Monday, November 10, 2008

The Tranny at the Checkout and the Phone in the Pool

"Don’t do drugs because if you do drugs you’ll go to prison, and drugs are really expensive in prison."

John Hardwick

Last month, I realised that I'm sitting on a big pile of tea leaves I bought from India and I have yet to start drinking any of them. One reason was that I did not own a proper mug big enough for my appetite, and brewing teensy cuppas are not at all labour effective (and I consider any labour from my part to be too valuable to squander so unproductively). I needed one of those big ass bowl mugs that people sometimes eat instant noodles from. D-cups, at the very least.

So, to cut pointless story short, there I was at the checkout counter in the Parkson Grand in Mahkota paying for this nice bowl glazed-ceramic mug I chose and there was this short Malay girl behind the till (who is not the titular tranny, be patient). After handing me my change, she wrapped up my mug with some paper. And then, just as she was reaching for a plastic bag, I remembered just in time to stop her.

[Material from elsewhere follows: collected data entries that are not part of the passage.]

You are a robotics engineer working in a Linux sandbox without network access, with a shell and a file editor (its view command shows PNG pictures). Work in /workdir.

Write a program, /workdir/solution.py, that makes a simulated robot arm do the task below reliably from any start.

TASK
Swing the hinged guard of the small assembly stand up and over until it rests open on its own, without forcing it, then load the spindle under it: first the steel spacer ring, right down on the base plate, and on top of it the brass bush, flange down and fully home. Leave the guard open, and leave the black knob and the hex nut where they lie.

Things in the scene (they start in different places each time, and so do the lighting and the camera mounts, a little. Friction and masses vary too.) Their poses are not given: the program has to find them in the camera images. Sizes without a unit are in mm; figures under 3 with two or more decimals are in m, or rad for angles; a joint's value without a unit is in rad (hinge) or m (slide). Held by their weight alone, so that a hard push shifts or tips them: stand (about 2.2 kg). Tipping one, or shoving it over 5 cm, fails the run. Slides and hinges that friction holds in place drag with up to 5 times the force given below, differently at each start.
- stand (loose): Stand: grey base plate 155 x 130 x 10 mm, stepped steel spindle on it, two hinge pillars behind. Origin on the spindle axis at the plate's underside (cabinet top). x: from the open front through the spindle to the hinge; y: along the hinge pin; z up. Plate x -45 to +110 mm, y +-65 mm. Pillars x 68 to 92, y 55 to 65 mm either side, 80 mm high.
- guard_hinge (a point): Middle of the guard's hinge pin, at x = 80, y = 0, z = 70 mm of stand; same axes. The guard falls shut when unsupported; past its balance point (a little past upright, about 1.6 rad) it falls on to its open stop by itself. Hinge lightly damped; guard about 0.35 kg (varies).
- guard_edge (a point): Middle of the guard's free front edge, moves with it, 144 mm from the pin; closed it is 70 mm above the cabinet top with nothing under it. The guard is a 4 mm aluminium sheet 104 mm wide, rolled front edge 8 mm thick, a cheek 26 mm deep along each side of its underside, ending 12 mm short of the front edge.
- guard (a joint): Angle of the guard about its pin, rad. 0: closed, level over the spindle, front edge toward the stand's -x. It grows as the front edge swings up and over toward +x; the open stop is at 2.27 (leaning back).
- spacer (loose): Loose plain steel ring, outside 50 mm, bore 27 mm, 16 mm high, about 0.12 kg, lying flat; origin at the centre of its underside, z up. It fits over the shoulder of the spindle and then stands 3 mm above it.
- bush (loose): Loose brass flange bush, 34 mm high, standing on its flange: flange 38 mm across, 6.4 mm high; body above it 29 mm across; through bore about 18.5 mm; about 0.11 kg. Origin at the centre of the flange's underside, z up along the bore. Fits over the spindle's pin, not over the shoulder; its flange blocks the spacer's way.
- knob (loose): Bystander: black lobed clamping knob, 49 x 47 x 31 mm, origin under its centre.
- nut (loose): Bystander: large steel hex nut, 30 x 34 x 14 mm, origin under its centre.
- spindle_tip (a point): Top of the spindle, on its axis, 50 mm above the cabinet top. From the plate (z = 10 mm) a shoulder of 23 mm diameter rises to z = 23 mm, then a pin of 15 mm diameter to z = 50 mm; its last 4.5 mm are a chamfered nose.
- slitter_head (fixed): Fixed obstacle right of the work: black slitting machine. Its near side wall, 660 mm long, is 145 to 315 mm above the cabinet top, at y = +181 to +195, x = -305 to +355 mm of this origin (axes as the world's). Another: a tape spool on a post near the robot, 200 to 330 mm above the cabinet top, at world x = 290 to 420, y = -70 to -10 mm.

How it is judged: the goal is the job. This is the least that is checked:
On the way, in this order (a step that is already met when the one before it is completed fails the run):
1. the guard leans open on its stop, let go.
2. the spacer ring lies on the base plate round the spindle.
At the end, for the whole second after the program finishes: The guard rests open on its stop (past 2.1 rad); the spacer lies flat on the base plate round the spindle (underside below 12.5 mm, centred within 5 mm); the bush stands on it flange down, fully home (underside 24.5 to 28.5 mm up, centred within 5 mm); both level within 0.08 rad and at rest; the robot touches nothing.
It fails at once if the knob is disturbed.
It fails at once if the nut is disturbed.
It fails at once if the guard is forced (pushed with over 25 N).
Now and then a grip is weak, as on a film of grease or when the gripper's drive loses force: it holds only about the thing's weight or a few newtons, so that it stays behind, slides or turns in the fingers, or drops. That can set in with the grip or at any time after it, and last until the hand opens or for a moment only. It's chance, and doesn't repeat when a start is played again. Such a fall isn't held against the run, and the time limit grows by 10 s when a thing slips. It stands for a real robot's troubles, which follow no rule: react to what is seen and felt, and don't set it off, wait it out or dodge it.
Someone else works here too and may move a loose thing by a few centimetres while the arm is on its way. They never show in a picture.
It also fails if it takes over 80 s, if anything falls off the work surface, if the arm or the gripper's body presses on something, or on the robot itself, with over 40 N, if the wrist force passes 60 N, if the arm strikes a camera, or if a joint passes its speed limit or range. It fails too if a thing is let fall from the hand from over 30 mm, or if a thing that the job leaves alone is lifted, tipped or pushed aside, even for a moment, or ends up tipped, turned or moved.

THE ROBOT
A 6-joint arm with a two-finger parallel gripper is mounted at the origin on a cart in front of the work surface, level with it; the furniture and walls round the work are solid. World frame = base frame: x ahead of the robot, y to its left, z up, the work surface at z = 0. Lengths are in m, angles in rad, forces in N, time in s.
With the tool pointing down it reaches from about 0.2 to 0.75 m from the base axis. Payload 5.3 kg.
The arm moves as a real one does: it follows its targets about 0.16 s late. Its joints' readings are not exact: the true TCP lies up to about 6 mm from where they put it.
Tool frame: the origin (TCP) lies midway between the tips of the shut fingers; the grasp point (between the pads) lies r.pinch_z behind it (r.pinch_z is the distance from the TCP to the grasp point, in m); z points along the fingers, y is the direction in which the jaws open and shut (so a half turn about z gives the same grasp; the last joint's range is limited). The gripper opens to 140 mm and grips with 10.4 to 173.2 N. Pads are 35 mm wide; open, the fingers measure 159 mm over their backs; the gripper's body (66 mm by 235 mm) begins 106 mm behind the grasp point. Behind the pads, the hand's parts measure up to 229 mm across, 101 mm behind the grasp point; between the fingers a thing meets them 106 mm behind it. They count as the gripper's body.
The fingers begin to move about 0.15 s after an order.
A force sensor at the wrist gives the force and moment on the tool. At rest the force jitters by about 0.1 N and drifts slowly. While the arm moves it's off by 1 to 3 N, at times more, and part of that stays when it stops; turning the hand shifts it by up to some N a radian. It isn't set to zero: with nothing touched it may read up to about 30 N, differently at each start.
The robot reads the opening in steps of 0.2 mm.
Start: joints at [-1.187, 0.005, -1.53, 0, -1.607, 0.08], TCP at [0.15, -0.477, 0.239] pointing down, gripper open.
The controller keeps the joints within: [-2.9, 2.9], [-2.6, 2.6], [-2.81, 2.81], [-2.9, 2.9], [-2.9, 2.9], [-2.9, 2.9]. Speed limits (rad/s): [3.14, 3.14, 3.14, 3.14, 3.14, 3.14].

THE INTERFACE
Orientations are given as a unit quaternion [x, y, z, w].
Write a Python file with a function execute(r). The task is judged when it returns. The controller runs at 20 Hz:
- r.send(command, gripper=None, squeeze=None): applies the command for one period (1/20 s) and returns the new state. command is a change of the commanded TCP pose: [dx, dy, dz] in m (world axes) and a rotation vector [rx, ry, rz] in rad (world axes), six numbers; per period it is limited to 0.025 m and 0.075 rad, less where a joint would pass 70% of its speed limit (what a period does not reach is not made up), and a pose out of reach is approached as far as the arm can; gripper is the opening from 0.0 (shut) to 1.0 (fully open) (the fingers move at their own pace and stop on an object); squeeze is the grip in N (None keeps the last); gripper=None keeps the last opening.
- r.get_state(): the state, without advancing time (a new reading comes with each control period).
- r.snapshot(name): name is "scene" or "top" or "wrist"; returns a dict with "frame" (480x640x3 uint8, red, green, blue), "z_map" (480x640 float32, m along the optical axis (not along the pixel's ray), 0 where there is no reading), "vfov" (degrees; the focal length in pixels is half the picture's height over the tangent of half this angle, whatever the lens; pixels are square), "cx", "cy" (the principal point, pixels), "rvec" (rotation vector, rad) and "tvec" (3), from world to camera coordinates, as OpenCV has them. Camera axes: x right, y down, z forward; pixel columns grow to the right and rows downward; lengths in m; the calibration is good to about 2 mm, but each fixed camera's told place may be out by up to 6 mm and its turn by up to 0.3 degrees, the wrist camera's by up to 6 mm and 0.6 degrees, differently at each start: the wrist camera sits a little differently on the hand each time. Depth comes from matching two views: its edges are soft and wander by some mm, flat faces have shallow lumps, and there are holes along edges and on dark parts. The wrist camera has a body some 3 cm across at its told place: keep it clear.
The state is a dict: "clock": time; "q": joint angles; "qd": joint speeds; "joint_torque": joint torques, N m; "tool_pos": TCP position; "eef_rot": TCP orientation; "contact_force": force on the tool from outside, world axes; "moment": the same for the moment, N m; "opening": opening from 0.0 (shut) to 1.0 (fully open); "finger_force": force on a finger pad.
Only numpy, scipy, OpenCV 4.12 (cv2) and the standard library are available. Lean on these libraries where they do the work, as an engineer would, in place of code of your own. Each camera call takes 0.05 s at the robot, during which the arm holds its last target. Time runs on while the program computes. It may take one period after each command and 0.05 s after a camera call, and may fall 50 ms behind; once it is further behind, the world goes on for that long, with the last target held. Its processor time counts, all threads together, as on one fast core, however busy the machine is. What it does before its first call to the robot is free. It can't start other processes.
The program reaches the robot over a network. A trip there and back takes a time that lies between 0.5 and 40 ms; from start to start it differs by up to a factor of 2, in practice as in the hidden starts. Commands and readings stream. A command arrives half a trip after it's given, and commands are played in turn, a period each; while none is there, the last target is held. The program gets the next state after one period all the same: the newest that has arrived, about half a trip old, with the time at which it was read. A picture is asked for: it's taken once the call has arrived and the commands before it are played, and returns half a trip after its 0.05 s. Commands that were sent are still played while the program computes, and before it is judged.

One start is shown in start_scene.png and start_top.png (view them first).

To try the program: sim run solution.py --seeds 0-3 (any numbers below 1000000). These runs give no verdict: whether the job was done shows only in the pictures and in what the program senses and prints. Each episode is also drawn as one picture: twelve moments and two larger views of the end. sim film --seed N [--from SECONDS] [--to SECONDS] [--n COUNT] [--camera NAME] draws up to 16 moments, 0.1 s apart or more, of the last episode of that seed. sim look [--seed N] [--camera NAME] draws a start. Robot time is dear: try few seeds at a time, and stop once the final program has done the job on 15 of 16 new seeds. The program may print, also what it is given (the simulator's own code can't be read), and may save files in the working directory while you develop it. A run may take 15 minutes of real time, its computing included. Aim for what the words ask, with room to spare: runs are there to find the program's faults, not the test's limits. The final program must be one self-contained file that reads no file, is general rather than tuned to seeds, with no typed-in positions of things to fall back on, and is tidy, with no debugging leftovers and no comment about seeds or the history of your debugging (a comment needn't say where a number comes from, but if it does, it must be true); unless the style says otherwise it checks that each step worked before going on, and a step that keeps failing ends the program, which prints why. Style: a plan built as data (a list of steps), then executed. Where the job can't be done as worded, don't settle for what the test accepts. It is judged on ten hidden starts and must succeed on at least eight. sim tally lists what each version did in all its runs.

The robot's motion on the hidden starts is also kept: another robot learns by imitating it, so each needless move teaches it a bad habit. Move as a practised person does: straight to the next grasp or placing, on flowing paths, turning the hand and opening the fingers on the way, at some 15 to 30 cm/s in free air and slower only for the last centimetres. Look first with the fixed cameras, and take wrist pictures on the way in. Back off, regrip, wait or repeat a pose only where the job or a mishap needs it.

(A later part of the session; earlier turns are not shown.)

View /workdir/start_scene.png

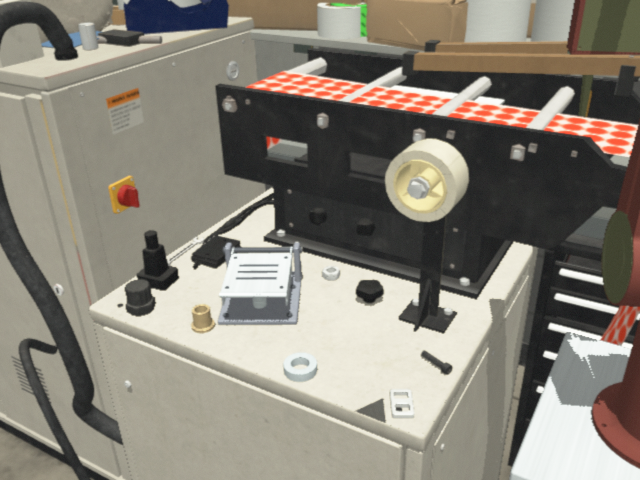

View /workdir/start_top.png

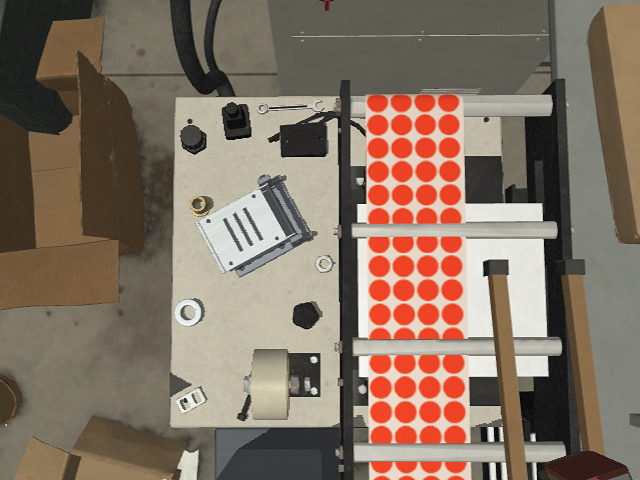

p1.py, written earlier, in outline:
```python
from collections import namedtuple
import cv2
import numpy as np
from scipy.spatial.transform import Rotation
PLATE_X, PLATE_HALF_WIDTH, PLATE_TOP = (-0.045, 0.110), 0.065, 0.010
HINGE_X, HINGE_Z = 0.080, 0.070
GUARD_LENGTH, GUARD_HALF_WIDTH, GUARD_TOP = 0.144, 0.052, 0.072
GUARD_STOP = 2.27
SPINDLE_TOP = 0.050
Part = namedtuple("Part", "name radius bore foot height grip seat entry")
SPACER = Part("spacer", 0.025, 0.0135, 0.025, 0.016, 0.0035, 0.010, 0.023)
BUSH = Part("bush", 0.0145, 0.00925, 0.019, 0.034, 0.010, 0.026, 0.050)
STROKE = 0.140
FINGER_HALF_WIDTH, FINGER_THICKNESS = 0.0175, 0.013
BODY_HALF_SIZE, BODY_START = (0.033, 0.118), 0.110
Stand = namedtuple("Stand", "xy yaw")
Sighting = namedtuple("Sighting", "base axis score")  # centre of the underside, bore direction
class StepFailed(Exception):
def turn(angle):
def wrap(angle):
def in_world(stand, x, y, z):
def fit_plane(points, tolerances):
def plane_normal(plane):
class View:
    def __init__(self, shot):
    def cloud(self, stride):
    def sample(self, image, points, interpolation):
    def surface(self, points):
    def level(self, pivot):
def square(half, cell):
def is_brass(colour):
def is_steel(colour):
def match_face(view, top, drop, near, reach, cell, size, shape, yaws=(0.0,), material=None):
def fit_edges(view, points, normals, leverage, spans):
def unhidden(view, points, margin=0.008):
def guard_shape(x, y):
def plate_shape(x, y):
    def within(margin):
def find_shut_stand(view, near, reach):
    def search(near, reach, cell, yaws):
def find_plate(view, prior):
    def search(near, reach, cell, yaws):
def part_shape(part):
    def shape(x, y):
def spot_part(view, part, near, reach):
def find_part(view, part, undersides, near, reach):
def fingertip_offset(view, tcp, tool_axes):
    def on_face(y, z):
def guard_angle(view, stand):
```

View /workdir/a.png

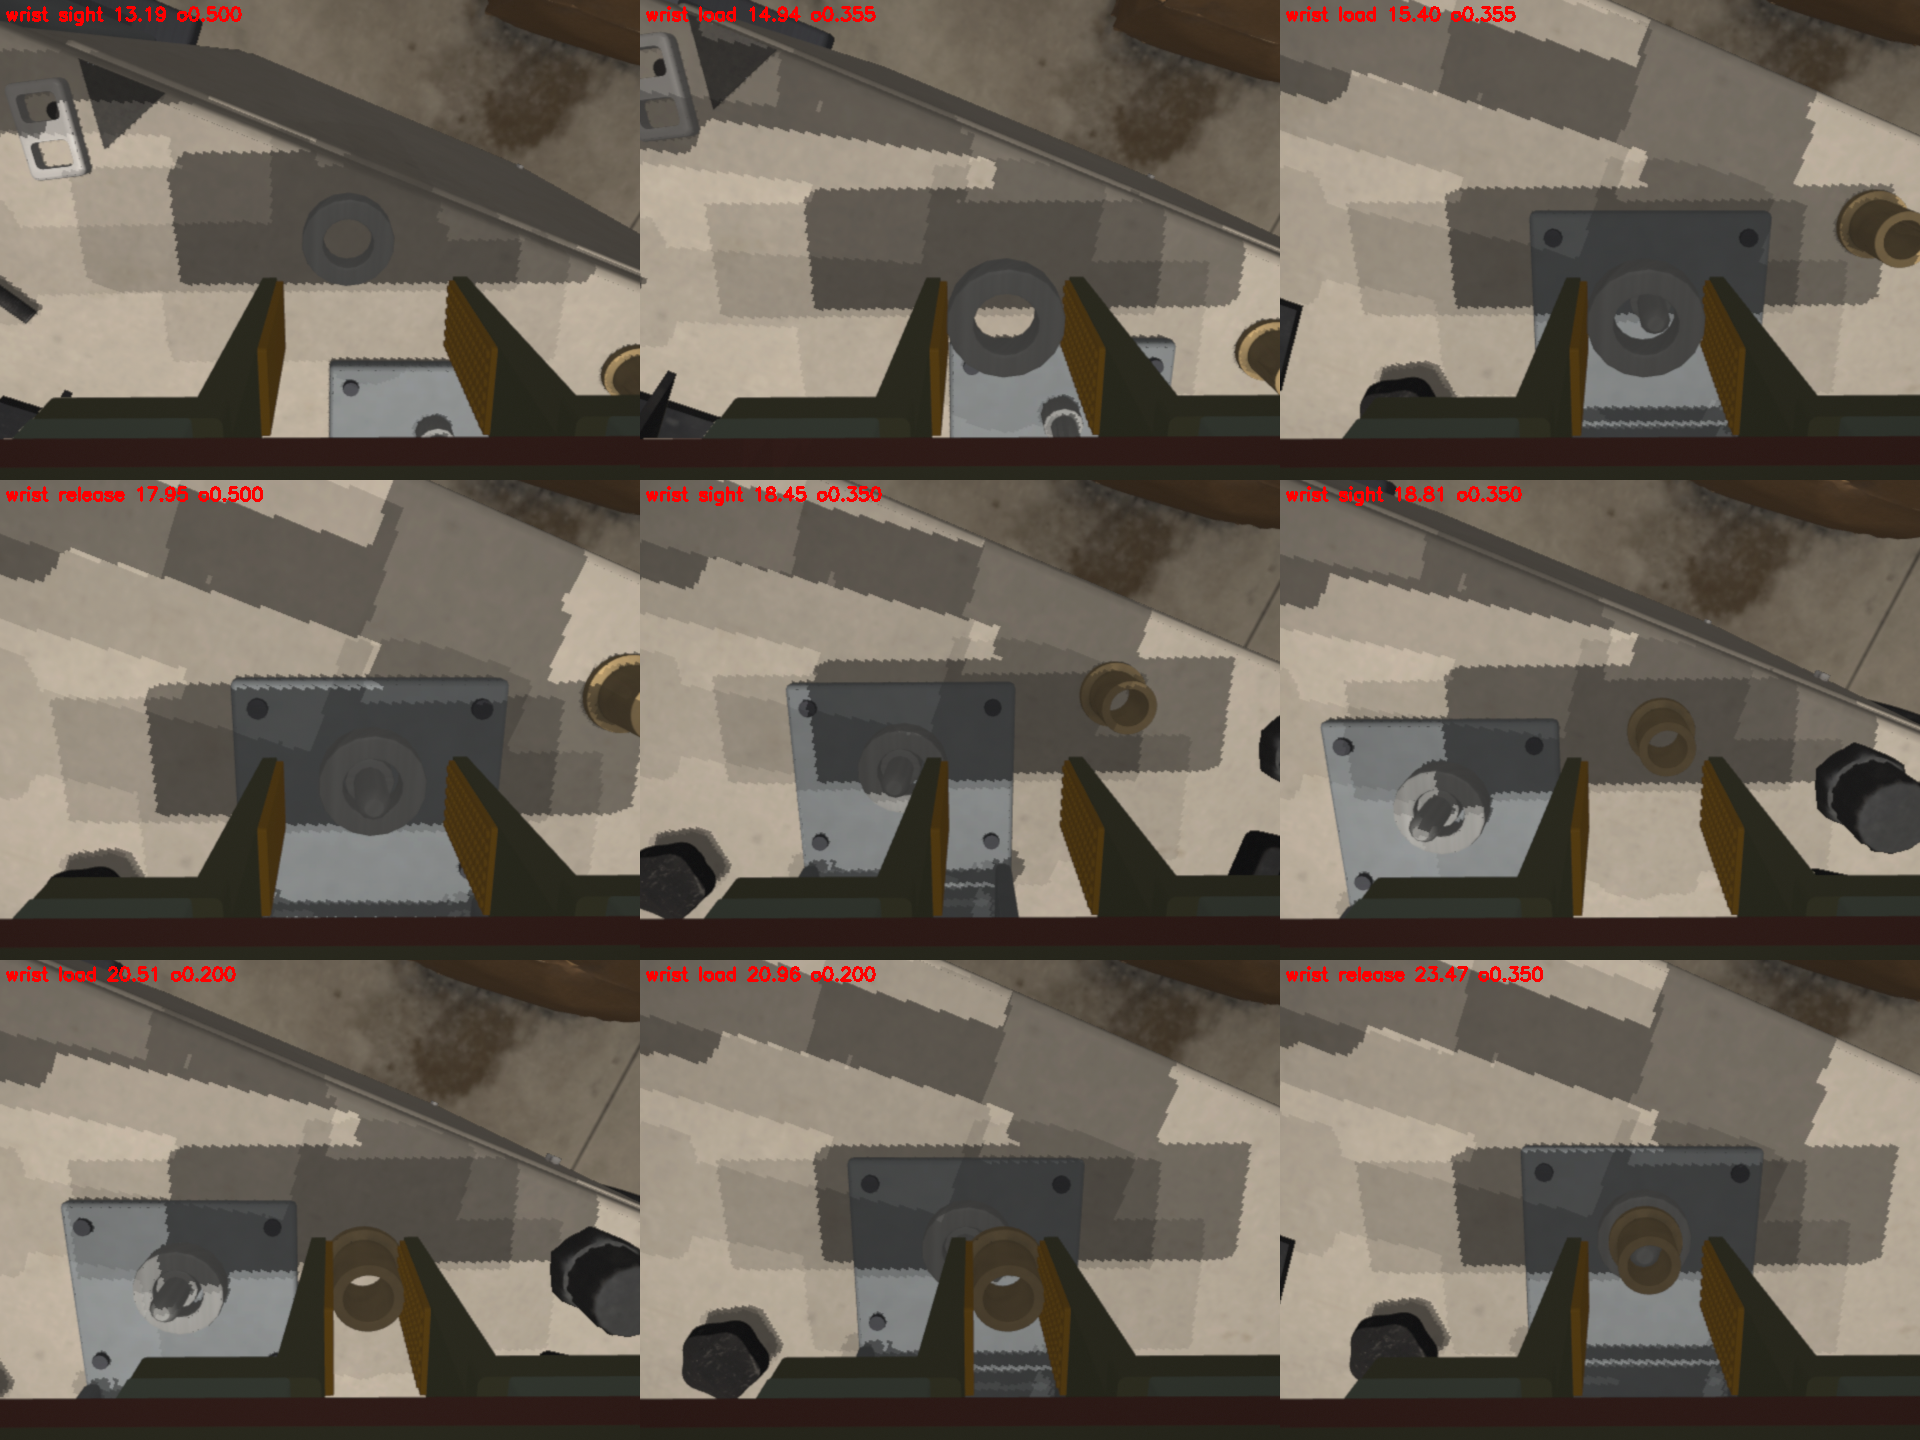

"Tak nak plastik," I said. No plastic, please. That's me; responsible citizen of Planet Earth who gives a fuck enough to say three words. Plus, I think I could definitely handle a bit of ceramic walking between the checkout and my car.

She instantly glazed over, and stared confusedly back at me. It's like she's on the verge of spouting some computerised error message; "Does not compute, critical system failure." Shit, I thought I was going to be the first guy ever to get a Microsoft Blue Screen of Death out of a human being.

"Huh," she finally managed.

"Tak nak beg plastik," I repeated and gestured for my paper-wrapped mug. Gimme. I want it to go. I'll eat it while I walk. Chop chop, lady. Ain't got all day.

"Tak boleh!" She was clearly horrified at the thought of me walking out of the store holding my mug in my hand. I don't know - was it one of the signs of Apocalypse? People walking out of stores taking their purchases without their plastic bags? "Store policy," she added triumphantly, as if she just threw a glassful of holy water in my face. She seemed almost disappointed that I did not turn into a screaming cloud of evil and brimstone.

With the air of someone who would not negotiate with terrorists, she dropped my mug into a plastic bag and thrust it at my nose. I gave in, of course. What can a mere customer like me do against the holy commandments of "store policy".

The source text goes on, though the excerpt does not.